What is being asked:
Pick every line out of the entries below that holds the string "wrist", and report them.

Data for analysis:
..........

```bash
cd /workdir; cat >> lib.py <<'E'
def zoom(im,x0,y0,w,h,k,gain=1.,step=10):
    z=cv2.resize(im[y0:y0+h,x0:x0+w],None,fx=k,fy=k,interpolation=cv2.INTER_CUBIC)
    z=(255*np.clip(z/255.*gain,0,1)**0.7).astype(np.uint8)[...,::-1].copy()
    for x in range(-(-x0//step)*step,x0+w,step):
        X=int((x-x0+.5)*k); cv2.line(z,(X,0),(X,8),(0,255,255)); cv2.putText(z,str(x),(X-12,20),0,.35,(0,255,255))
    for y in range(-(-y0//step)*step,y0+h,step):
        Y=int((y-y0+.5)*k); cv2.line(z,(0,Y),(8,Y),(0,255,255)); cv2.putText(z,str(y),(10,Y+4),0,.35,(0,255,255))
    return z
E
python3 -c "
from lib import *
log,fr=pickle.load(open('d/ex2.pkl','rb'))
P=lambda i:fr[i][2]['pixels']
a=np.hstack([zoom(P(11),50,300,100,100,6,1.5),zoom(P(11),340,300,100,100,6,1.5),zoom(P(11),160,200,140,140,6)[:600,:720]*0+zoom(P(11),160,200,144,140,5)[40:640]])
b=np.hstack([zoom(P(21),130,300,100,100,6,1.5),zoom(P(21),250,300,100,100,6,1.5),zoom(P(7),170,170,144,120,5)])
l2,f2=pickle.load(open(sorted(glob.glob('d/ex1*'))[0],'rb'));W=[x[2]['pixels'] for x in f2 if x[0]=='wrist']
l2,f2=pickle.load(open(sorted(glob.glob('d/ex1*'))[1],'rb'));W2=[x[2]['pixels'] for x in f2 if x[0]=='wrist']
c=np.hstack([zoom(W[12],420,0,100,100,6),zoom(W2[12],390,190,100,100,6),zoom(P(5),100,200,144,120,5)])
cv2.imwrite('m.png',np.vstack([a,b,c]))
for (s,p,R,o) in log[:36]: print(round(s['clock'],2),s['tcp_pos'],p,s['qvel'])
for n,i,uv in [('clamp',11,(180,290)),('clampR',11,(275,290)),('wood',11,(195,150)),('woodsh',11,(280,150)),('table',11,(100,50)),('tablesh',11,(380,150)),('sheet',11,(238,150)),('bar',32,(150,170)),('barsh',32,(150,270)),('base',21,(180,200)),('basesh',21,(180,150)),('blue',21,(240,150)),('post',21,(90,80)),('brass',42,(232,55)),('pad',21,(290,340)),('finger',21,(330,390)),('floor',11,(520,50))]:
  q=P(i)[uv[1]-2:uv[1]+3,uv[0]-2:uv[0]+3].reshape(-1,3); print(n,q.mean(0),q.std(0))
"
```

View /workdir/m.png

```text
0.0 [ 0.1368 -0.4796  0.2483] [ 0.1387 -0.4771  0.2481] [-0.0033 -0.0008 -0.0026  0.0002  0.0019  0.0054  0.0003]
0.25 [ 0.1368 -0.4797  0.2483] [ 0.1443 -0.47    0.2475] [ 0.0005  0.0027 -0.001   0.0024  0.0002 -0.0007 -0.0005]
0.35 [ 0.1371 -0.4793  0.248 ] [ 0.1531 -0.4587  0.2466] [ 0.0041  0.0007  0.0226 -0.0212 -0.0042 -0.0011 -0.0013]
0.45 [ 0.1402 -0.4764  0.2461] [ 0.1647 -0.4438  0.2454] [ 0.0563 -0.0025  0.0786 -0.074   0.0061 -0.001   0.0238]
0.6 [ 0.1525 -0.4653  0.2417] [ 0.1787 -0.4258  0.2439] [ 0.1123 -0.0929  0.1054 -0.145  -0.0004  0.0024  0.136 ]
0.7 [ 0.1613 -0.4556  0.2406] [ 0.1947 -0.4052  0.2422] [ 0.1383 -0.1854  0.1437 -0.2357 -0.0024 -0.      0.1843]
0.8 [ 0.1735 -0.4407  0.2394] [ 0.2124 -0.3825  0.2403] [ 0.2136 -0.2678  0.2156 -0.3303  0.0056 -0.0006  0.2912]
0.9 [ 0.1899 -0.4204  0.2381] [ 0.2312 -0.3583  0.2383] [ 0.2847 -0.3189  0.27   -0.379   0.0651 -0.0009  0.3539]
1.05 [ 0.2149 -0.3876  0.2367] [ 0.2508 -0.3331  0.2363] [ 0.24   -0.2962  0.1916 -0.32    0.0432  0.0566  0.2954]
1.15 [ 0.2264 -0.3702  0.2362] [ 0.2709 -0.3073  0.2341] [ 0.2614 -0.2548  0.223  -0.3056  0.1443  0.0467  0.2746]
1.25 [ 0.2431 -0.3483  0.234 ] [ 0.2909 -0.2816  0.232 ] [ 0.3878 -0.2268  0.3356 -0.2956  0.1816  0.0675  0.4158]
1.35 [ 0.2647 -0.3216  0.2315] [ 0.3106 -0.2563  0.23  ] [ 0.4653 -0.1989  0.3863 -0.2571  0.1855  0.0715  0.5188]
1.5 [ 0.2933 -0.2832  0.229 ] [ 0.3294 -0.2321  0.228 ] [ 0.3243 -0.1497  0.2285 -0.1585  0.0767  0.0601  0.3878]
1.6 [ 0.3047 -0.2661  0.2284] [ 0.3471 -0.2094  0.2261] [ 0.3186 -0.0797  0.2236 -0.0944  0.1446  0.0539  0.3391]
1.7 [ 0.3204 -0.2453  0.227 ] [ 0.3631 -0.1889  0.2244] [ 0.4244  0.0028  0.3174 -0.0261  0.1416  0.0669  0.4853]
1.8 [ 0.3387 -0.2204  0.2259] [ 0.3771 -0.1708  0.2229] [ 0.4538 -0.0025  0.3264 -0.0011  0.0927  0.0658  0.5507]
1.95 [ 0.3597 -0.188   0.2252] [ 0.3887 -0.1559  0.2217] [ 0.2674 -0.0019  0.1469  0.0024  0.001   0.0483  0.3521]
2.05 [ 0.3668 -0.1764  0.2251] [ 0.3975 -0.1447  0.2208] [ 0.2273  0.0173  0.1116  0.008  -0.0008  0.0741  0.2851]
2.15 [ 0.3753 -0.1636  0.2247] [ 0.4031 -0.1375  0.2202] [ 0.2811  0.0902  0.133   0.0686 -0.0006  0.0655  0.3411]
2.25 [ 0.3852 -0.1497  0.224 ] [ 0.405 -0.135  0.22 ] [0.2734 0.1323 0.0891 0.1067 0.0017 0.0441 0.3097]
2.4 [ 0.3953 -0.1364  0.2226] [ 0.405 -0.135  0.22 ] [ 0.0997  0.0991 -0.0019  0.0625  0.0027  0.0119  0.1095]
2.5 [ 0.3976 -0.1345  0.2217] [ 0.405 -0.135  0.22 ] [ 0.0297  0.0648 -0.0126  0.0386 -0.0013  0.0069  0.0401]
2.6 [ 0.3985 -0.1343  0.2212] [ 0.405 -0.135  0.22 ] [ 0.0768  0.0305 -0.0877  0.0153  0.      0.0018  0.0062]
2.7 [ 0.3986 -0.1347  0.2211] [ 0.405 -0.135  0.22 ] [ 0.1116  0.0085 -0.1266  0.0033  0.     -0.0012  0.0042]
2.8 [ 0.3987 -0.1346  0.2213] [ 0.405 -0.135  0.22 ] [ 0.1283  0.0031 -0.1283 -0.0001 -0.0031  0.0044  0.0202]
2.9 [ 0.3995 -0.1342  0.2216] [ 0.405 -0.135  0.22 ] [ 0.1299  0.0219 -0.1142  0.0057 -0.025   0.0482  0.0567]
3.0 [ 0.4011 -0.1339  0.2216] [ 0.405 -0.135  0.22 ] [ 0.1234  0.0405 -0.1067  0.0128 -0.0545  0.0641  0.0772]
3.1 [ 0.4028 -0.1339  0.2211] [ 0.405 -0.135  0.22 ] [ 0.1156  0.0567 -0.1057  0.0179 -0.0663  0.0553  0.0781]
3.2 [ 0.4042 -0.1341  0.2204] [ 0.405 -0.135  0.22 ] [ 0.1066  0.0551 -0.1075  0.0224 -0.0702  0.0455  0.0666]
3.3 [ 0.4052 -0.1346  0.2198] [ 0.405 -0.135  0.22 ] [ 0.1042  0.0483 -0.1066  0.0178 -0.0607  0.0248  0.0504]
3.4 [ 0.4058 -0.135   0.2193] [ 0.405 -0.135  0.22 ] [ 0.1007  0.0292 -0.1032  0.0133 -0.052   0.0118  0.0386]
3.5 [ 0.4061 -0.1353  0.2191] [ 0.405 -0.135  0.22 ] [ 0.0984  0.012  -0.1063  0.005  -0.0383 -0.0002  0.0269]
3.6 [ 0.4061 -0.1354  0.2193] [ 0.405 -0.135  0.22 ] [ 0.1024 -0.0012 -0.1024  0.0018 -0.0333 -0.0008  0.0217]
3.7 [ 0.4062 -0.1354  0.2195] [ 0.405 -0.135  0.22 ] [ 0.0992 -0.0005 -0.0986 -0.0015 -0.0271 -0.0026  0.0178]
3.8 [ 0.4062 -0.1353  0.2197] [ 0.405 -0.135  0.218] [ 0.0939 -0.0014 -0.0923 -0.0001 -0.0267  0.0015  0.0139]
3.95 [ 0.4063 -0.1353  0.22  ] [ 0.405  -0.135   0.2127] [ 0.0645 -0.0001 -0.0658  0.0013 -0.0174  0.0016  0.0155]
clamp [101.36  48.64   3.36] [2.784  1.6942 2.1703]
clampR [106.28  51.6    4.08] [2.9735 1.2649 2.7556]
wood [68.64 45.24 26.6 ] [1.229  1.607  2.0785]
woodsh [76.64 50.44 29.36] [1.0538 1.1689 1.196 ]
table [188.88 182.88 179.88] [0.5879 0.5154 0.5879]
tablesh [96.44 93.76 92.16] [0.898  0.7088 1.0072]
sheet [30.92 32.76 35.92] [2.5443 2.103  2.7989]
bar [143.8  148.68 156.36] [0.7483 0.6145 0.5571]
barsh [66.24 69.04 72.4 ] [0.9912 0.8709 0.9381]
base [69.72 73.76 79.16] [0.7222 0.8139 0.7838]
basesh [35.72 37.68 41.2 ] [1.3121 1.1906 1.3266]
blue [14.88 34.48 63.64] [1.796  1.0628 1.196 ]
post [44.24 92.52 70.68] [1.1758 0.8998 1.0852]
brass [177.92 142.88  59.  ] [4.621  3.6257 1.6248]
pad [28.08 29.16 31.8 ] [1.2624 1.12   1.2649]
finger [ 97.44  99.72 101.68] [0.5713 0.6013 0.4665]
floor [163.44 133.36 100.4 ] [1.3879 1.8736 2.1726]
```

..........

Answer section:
l2,f2=pickle.load(open(sorted(glob.glob('d/ex1*'))[0],'rb'));W=[x[2]['pixels'] for x in f2 if x[0]=='wrist']
l2,f2=pickle.load(open(sorted(glob.glob('d/ex1*'))[1],'rb'));W2=[x[2]['pixels'] for x in f2 if x[0]=='wrist']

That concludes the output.